オーナー
――ちゅ、ちゅ、ちゅ。
頬や唇に受ける、小鳥のような小刻みな感触で意識が覚醒した。ゆっくりと目を開けると、至近距離で雪乃が嬉しそうに顔を綻ばせている。
「おはよう、井上さん」
「朝からずいぶん機嫌が良いね」
「最高です、もうめちゃくちゃ幸せです! 好きな人の胸の中で目覚められるなんて、本当に夢みたい。大好き、井上さん……っ」
布団の中でしばらく雪乃を抱きしめ、甘やかな時間を過ごしてから、僕たちは揃ってLDKへと移動した。しかし、リビングにはまだ誰の姿もない。

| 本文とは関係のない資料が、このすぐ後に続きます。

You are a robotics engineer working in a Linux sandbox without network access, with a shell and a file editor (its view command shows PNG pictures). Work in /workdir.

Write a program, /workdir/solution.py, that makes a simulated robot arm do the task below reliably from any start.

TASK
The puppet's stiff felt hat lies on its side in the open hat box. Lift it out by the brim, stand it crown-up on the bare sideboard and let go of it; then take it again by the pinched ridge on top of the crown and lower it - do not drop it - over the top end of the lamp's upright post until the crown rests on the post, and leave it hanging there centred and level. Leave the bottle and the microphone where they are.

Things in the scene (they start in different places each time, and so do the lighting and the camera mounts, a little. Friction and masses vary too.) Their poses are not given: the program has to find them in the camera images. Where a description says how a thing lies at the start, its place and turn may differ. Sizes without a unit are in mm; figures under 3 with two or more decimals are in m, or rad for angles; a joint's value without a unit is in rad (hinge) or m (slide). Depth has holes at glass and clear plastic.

「珍しいな。お姉ちゃんがこの時間まで寝坊しているなんて」
「冬子ちゃんって、昔から男嫌いだったの?」
「あ、それなんですけど……。井上さんだから、本当のことをお話ししますね」
雪乃は少し声を潜め、ソファーに腰掛けながら語り始めた。
「お姉ちゃん、頭がすごく良くて、中等部まではお堅い名門の私立女子校に通っていたんです。ずっと女子だけの環境だったから、そもそも男性に対する免疫が全くなくて」
「なるほど。でも、免疫がないのと『嫌悪』は少し違うよね?」
「そうなんです。お姉ちゃんって見ての通り美人だから、高校に進学してからはすごくモテて、一時期は彼氏もいたんです。……でもある日、この家にその彼氏を呼んでいた時、突然お姉ちゃんの部屋から悲鳴が聞こえてきて……。私が駆けつけたら、お姉ちゃんが押し倒されて、無理やり襲われそうになっていたんです。その時は未遂で済んだんですけど、それ以来、お姉ちゃんは完全に男の人が駄目になっちゃって」
「それは災難だったね。でも、彼氏なら、その後の話し合いで誤解を解くことはできなかったのかい?」
「それが……お姉ちゃんがその事件の後にすぐ別れを切り出したら、その男、今度は凶悪なストーカーになっちゃったんです。何度も帰り道に襲われそうになったり、この家の周りをうろつかれたりして……。お姉ちゃんは怖くて外に出られなくなって、結局高校も退学して、この2年間ずっと部屋に引きこもるようになっちゃったんです。だから、私もあまり一人では外に出歩かないようにしていて……」
雪乃の口から明かされた重すぎる過去に内心で激しく動揺した。そんなトラウマを抱えた人間を、僕は今朝、力尽くで組み敷いて処女を奪ってしまったのだ。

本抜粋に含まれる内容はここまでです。